Monday, February 04, 2008

Eight Business Technology Trends to Watch

December, 2007 from The McKinsey Quarterly, a publication of McKinsey & Company – “Technology alone is rarely the key to unlocking economic value: companies create real wealth when they combine technology with new ways of doing business. Through our work and research, we have identified eight technology-enabled trends that will help shape businesses and the economy in coming years. These trends fall within three broad areas of business activity: managing relationships, managing capital and assets, and leveraging information in new ways…”

180 View (written by Lawrence Young) – This illuminating article discusses eight emerging technology trends that are changing the way businesses manage relationships, assets and information. The authors emphasize by way of relevant examples that ‘technology alone is rarely the key to unlocking economic value’, and that ‘companies create real wealth when they combine technology with new ways of doing business’.

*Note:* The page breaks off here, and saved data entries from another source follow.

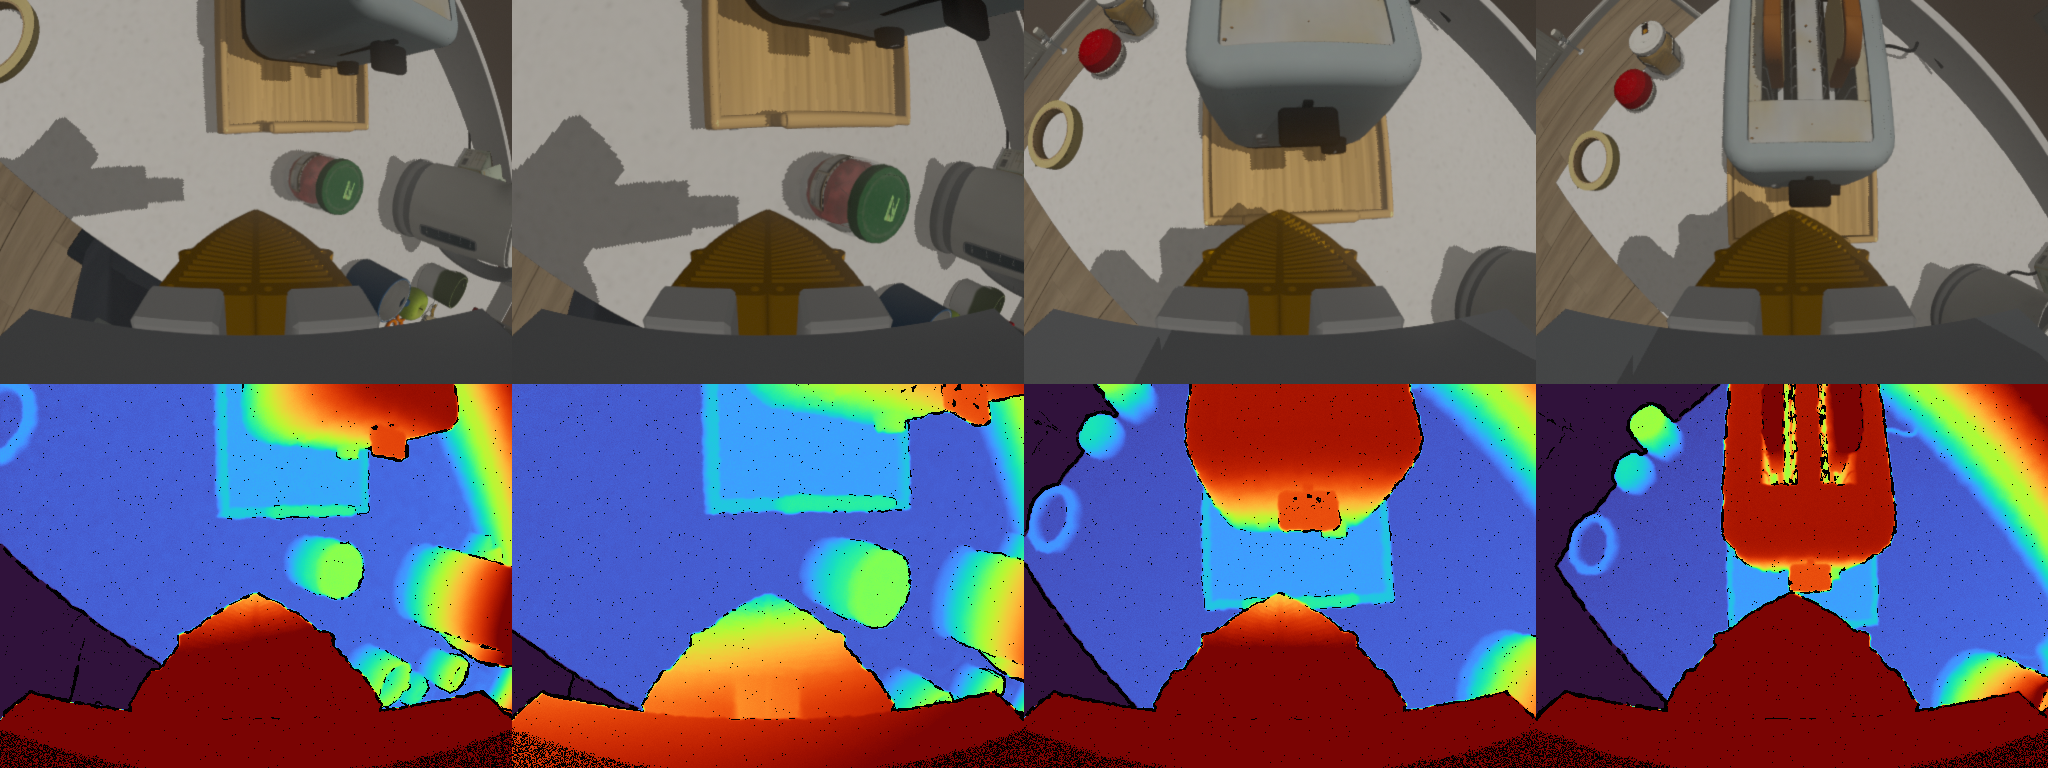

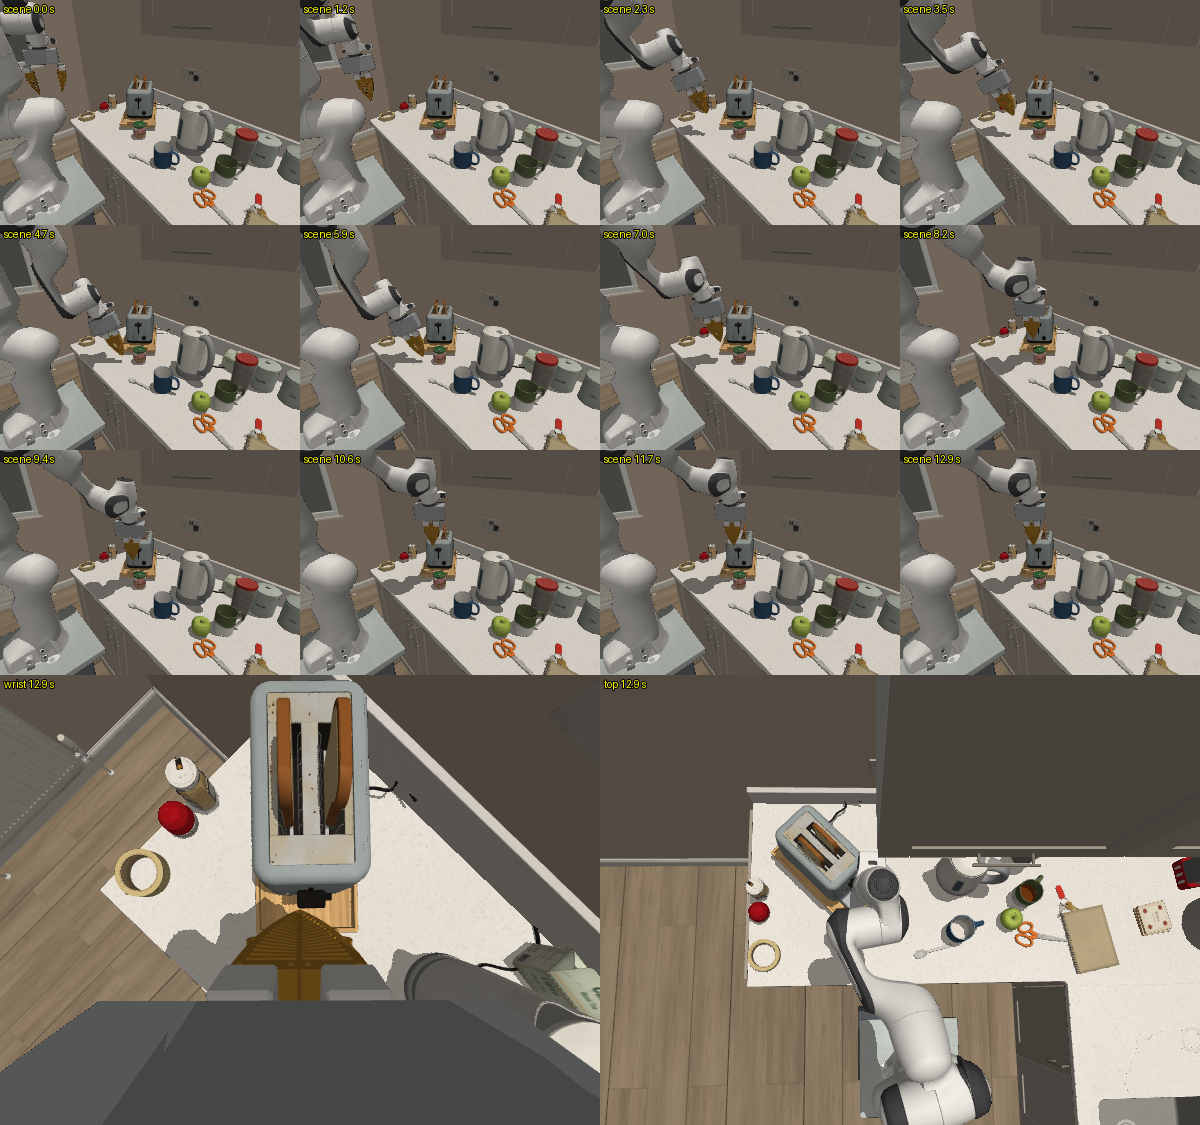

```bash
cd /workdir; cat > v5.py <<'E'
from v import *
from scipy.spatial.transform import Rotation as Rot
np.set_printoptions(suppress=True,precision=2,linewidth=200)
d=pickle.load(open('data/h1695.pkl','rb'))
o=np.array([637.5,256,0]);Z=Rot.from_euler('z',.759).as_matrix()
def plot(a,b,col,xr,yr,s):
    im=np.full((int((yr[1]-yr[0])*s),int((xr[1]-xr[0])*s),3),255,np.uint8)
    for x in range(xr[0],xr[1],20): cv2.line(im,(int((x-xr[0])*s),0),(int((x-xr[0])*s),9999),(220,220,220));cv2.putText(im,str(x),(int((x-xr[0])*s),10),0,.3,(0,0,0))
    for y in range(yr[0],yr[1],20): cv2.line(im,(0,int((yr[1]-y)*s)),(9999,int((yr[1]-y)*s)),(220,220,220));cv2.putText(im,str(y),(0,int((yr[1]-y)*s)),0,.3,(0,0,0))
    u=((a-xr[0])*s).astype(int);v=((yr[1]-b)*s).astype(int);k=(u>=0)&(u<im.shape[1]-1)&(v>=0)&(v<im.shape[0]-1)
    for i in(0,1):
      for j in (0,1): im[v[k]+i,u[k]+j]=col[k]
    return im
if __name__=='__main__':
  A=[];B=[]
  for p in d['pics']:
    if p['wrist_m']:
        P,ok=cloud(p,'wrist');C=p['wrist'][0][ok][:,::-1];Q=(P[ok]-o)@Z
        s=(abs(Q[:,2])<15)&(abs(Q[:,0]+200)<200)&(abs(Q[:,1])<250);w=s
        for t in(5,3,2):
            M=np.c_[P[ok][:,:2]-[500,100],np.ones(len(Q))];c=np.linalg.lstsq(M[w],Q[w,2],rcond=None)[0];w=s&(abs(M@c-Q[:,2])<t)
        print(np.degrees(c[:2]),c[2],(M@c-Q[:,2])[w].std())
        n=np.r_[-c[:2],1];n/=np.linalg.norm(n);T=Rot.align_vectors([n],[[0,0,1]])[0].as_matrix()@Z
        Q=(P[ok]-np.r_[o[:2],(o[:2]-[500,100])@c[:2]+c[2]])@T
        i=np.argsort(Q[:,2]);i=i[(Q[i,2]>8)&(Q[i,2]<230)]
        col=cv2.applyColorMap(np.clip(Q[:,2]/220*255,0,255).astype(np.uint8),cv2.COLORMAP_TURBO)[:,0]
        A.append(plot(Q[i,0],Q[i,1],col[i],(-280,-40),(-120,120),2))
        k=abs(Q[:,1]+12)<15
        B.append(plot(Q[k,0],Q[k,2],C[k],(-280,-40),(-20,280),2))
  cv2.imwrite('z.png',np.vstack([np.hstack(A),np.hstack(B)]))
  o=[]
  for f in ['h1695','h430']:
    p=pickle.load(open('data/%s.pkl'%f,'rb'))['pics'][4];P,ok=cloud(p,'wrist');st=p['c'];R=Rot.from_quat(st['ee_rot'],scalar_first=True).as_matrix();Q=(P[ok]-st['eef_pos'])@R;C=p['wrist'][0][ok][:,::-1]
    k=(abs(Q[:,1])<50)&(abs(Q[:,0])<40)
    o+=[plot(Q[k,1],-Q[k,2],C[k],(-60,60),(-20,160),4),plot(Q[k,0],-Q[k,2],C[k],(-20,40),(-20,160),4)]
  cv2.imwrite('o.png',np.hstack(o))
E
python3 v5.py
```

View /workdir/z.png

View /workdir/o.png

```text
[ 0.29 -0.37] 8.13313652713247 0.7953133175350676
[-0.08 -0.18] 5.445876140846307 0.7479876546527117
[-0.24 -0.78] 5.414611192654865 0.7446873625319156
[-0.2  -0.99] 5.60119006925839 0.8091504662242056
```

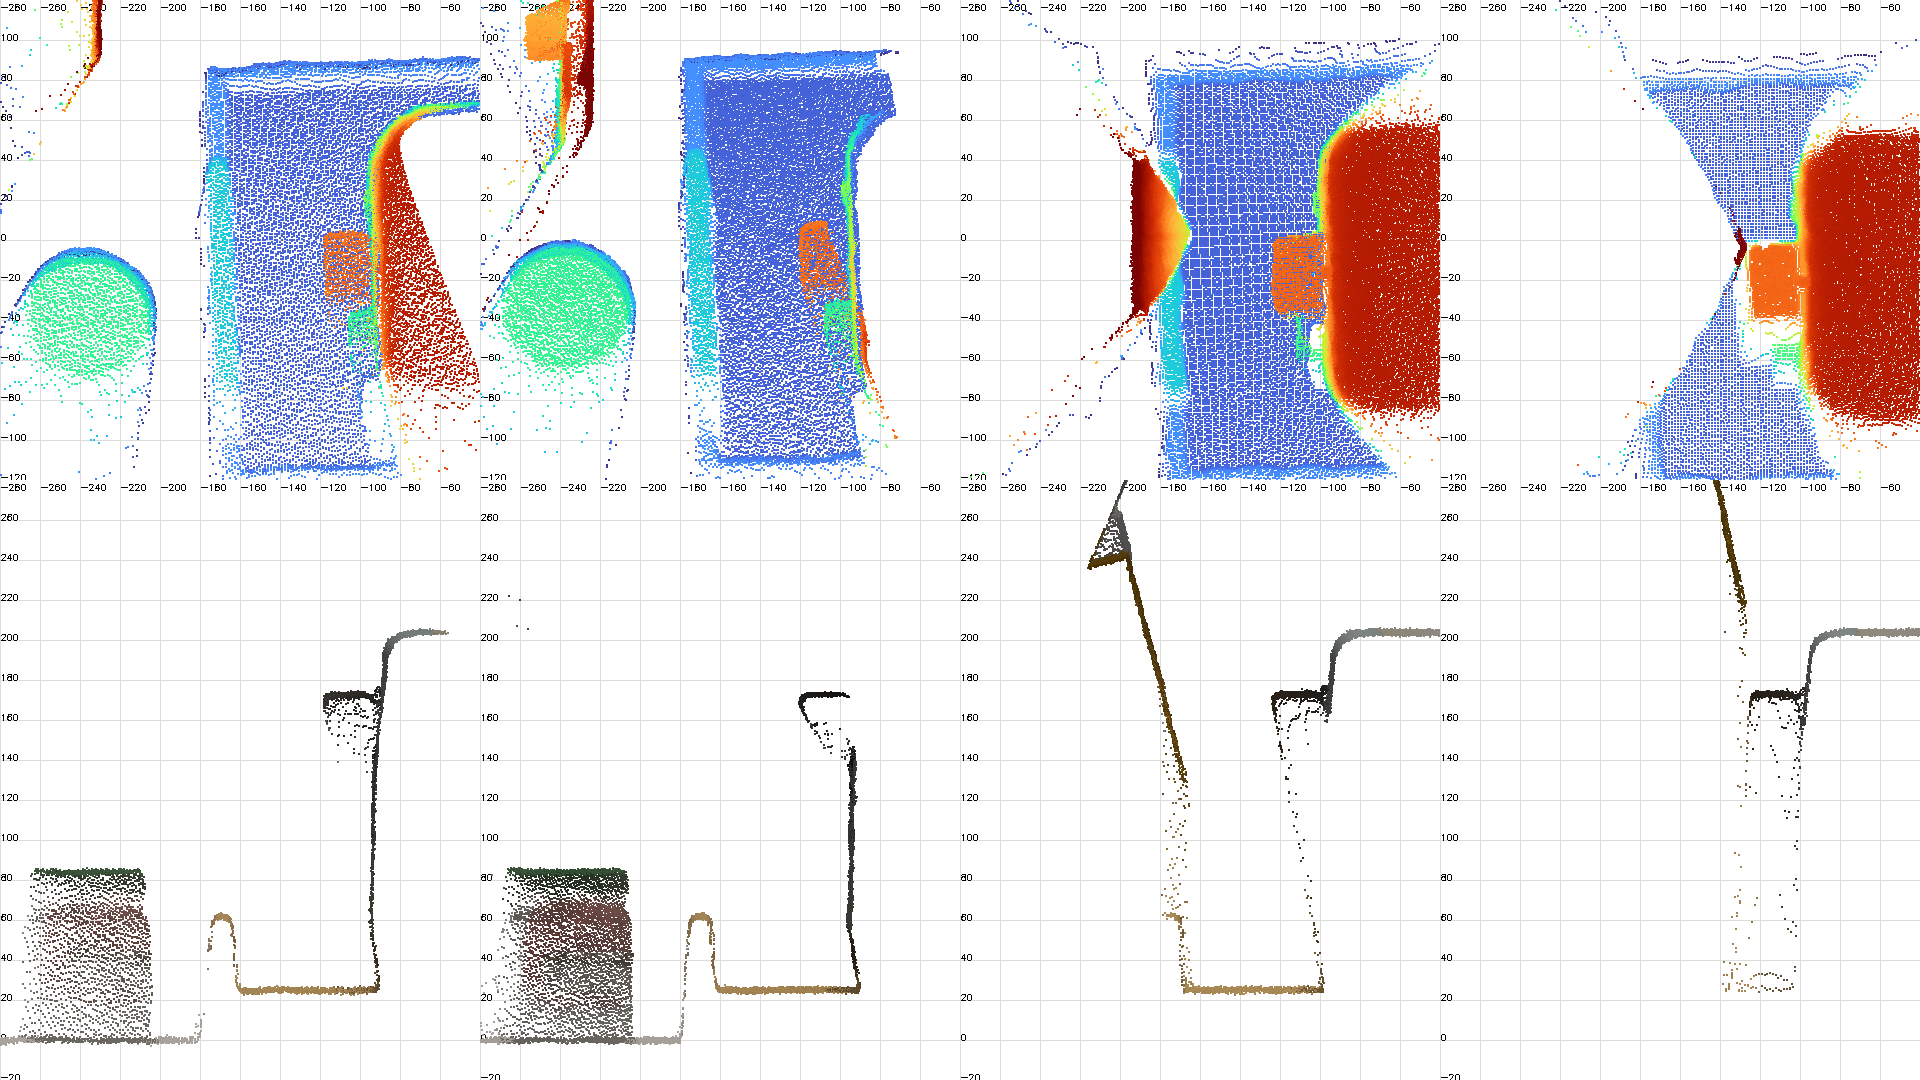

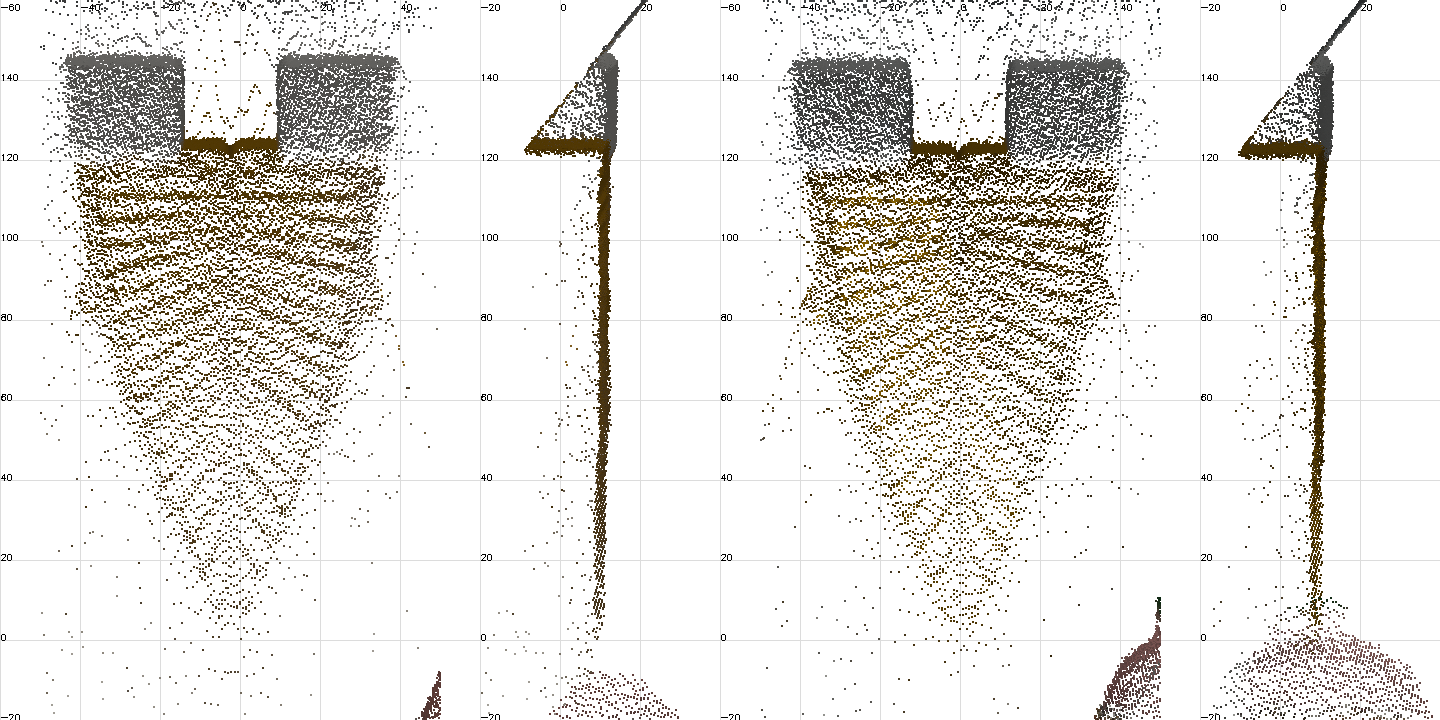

Having been intimately involved in the deployment of technology in hundreds of companies over the past three decades, we’ve seen first-hand that the authors make an excellent point that has stood the test of time. Purchasing technology is simply not enough-business models and processes, as well as organizational structure, must be rigorously examined and re-engineered to maximize the return on a company’s investment in technology.

Some companies have reaped significant benefits by using technology and the information stored in their massive data warehouses to drive sales and elevate customer satisfaction levels. I am one of I suppose millions of consumers that, as the article talks about, have bought merchandise from Amazon.com after receiving an email informing me that one of my favorite recording artists had just released a new CD. Similar emails have suggested that I buy a book, which I’ve subsequently done, that falls under a subject matter of a book that I had previously purchased from Amazon.com.

Some of our clients have in fact expanded their core business models to exploit their own investment and success with technology and re-engineered business processes. For example, one client, who invested heavily in specialized software and processes to make his distribution company more efficient and profitable, offered his logistics capability to other distributors on an outsourced basis. The result-the company made a tidy fortune letting other non-competing companies benefit from the expertise and capability it had initially developed for its own internal use only.

More and more of our clients are realizing huge savings in transaction-processing costs by giving their customers and suppliers access to corporately stored data on a secure, need-to-know basis. Just think about what the banks have accomplished with ATM machines-the customer does the work of the teller, and often pays for this privilege to boot! Consider the impact on the corporate bottom line when your customer logs in to your web-based portal instead of calling your Customer Service department to see the price or availability of a product, to place a new order, or to get a tracking number of a recent shipment.

As the article aptly points out, ‘although technology always promises benefits, actually gaining them requires a good understanding of its real business implications and of the concomitant managerial changes’. Business leaders would be well advised to take this reality to heart in order to gain significant and sustainable benefits from the dollars they spend on deploying technology in their companies. Often times it takes little more than expanding a company’s existing business model to get the ball rolling.